Blasphemy is a topic that often lays dormant for years, until suddenly sprouting into public view—a few weeks ago there was the Florida preacher who wanted to burn the Koran, before that the Danish Muhammad cartoons, and going back further the uproar of Salman Rushdie’s Satanic Verses. However, blasphemy as a purely religious concept, and the peaceful give-and-take between so-called blasphemous speech and its inevitable condemnation by religious leaders is a phenomenon that fits easily within the free speech tradition of a healthy democratic society.


However, International Blasphemy Rights Day marks the dismay that advocates of freedom of speech, thought, and religion feel all over the globe about the curious persistence of anti-blasphemy legislation.

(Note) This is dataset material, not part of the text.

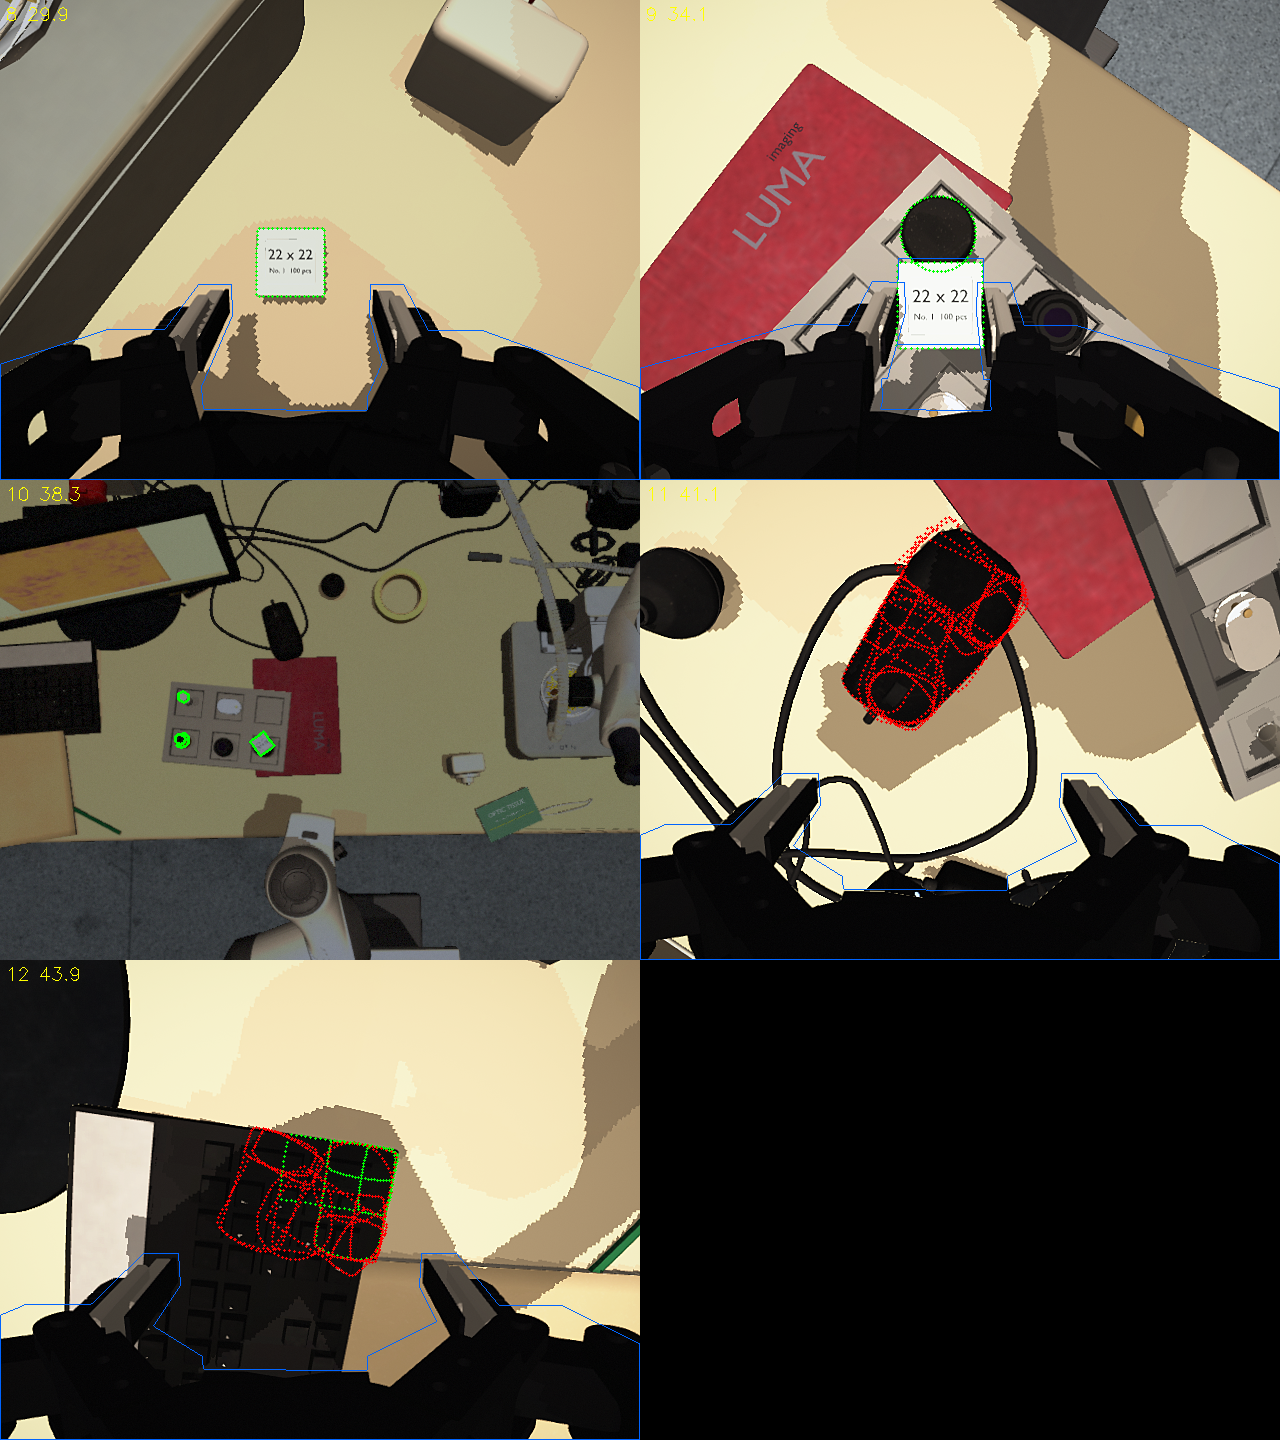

When I started studying blasphemy laws several years ago, I thought they were true legal anachronisms, obsolete pieces of legislation that stuck around, more or less harmlessly, because legislatures were simply too lazy to repeal them. And sometimes this is true—Canada, for example, still has a law on the books against “blasphemous libel”, but it hasn’t been used successfully by the government since the 1930s.


However, old laws, including old blasphemy laws, don’t always stay dead. England’s common law ban on blasphemy was inert for 55 years before leading to a conviction in the late 1970s, and was invoked (fortunately unsuccessfully) by Muslim activists in the late 1980s against the publishers of Salman Rushdie’s book and then just a few years ago against the stage production Jerry Springer: The Opera . Ireland’s ban remained unused for 141 years before an unsuccessful prosecution against a newspaper in 1996—and just last year, the Irish Parliament passed a new ban on blasphemy. Pakistan provides an even more startling example, as religious minorities are often targeted by domestic blasphemy laws that provide support and rhetorical ammunition to the vigilante-style murder of alleged blasphemers.

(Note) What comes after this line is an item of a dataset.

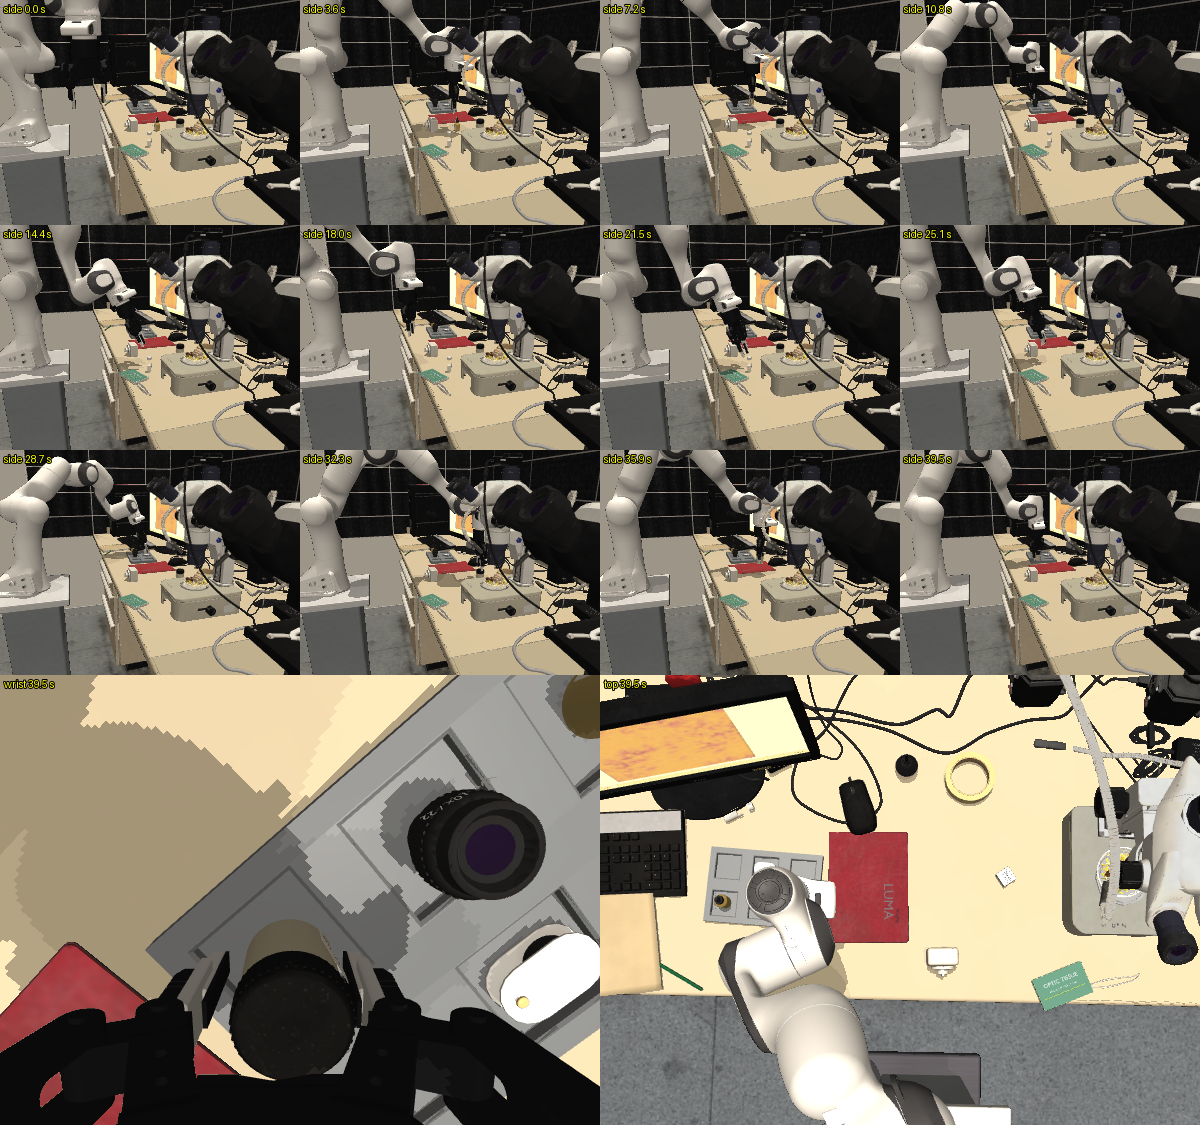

Perhaps the greatest threat the West faces, however, is the old wine of blasphemy being poured into a new glass and given a different name. These new laws, although different in concept and focus, often replicate the effects of blasphemy laws. Worse, courts and the general public seem to think they’re necessary if multiculturalism is to flourish. Inevitably, however, they simply cause more conflict as religious groups have a new means to express their frustration over speech they don’t like. In Australia, they’re called “religious vilification” laws and have led to court cases between Christians and Muslims; in Canada, they’re called “religious hate propaganda” laws and have led to magazines being taken in front of human rights commissions; in the United Nations, they’re called “Defamation of Religions” resolutions, and have been the basis of several successful resolutions before the General Assembly.

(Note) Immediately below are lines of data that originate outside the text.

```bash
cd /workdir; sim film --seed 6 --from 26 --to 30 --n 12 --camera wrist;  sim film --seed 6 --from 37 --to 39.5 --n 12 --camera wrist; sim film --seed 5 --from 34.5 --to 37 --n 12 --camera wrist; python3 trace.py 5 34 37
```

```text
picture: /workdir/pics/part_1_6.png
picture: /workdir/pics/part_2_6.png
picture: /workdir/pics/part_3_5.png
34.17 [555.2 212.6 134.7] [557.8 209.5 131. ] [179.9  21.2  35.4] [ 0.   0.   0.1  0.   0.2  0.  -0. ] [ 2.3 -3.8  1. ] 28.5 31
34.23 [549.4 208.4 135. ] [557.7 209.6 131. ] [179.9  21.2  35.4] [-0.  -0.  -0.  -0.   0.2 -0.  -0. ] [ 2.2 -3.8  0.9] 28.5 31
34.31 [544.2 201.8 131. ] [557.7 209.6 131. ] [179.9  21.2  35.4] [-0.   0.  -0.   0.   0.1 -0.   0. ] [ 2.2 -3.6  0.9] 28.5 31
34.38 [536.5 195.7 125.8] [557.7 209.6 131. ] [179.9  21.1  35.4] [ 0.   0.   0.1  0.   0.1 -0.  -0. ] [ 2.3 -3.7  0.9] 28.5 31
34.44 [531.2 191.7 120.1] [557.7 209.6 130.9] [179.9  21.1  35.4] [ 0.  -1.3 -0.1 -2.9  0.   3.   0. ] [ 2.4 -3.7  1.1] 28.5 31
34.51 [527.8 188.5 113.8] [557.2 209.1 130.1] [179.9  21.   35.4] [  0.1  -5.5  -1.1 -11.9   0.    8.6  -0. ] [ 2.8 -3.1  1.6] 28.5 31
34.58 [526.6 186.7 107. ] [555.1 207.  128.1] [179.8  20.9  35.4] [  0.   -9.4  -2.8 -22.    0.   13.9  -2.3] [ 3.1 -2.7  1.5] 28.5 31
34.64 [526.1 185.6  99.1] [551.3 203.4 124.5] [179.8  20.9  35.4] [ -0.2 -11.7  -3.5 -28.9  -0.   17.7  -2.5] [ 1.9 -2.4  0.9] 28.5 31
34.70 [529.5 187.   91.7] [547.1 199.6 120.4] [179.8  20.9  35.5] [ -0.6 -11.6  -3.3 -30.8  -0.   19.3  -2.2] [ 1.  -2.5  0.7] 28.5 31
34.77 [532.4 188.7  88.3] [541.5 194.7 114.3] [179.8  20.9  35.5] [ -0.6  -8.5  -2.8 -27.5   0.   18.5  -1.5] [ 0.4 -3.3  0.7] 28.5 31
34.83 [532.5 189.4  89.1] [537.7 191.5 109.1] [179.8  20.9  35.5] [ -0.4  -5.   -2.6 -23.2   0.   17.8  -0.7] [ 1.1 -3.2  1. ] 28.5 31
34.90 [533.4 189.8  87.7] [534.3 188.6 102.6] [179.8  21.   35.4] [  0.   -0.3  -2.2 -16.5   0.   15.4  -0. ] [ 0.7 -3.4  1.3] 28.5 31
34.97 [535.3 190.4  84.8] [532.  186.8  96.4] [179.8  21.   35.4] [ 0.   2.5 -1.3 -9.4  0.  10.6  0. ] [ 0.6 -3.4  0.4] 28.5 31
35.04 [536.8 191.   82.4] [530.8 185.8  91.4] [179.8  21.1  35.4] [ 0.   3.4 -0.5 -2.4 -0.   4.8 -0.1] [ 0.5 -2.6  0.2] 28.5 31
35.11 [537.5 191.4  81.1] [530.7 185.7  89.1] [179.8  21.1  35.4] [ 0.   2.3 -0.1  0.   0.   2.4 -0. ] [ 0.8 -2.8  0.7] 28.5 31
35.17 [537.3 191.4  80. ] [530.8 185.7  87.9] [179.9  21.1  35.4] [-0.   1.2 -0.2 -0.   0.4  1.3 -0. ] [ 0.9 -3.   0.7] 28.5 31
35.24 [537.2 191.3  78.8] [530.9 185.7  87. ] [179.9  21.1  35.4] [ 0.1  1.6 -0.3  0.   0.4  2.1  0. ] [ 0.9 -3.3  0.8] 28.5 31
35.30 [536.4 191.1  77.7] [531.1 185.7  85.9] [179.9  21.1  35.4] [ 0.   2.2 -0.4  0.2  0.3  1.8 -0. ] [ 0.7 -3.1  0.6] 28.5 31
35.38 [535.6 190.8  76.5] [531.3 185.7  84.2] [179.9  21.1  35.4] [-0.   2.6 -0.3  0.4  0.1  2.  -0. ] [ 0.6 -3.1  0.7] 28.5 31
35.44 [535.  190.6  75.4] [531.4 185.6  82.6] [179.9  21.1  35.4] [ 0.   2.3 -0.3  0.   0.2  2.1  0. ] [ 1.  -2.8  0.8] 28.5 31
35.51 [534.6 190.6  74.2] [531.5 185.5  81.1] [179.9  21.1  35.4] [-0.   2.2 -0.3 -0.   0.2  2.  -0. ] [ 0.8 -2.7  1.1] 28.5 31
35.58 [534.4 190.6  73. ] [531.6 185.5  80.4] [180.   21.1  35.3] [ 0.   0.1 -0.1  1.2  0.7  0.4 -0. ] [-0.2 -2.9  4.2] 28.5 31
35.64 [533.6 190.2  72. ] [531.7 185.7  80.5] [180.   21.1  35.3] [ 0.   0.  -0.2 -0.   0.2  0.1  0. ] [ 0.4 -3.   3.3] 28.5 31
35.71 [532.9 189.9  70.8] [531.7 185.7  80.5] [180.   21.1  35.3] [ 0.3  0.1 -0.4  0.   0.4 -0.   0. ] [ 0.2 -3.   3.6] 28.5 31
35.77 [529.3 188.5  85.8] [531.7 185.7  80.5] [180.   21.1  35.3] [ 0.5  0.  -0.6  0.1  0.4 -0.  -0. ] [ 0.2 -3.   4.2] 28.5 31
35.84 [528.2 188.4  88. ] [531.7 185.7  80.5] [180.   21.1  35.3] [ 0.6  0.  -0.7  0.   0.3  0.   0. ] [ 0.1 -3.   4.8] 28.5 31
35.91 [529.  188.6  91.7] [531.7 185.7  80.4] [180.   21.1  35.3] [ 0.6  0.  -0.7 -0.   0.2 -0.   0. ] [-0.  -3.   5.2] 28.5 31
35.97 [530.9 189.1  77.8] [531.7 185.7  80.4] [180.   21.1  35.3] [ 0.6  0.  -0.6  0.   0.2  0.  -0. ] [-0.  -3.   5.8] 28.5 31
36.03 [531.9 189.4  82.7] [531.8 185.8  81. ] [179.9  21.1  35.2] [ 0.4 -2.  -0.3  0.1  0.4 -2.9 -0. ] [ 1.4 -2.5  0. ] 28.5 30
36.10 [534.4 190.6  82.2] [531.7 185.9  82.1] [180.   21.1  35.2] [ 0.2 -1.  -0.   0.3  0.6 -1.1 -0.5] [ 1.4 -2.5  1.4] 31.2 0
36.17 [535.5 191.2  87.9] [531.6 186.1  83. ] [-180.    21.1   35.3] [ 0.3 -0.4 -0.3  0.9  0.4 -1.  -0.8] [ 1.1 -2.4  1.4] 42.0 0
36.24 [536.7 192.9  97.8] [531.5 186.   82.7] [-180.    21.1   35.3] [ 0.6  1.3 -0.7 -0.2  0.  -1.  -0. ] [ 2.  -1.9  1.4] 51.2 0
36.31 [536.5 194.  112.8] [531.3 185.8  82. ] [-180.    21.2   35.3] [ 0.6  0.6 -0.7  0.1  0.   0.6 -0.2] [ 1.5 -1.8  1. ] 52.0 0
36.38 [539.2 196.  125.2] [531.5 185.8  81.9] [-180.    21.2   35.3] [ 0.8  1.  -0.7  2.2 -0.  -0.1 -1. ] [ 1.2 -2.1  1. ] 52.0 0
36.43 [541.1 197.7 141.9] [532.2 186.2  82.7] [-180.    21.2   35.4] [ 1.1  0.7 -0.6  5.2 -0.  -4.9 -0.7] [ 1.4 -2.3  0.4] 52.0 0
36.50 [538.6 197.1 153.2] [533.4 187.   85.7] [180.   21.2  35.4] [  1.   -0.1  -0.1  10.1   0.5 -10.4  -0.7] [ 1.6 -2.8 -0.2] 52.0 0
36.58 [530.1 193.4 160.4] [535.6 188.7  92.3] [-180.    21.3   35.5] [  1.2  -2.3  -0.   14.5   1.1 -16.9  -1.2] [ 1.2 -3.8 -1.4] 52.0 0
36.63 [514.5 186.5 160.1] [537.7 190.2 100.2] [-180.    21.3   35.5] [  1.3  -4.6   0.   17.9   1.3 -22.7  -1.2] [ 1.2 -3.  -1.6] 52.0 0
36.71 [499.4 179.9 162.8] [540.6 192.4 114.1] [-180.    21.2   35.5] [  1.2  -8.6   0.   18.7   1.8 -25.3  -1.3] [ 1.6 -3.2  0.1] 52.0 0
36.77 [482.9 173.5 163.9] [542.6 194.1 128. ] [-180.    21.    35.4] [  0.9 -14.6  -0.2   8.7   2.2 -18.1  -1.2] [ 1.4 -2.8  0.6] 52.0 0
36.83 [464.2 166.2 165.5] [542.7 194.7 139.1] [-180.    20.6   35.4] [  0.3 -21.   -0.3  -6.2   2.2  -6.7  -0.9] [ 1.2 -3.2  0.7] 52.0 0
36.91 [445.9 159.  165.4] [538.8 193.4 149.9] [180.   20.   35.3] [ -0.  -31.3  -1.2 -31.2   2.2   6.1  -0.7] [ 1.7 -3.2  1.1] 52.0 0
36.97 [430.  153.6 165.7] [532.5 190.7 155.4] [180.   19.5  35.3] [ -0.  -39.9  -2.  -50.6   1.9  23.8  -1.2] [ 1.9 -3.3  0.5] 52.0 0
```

In other words, there is a global trend of anti-blasphemy laws being given new vigor by being re-packaged. In many countries around the world, the threat of being prosecuted under blasphemy laws or their modern-day counterparts is a real one—and atheists, humanists, and freethinkers can easily become victims.


The main idea I want to leave you with is that the promise of the Enlightenment and Modernity has certainly not yet been fulfilled in this area. Laws against blasphemy remain a genuine threat to the ideals of secularism and free speech, and this is the reality we should recognize on International Blasphemy Rights Day.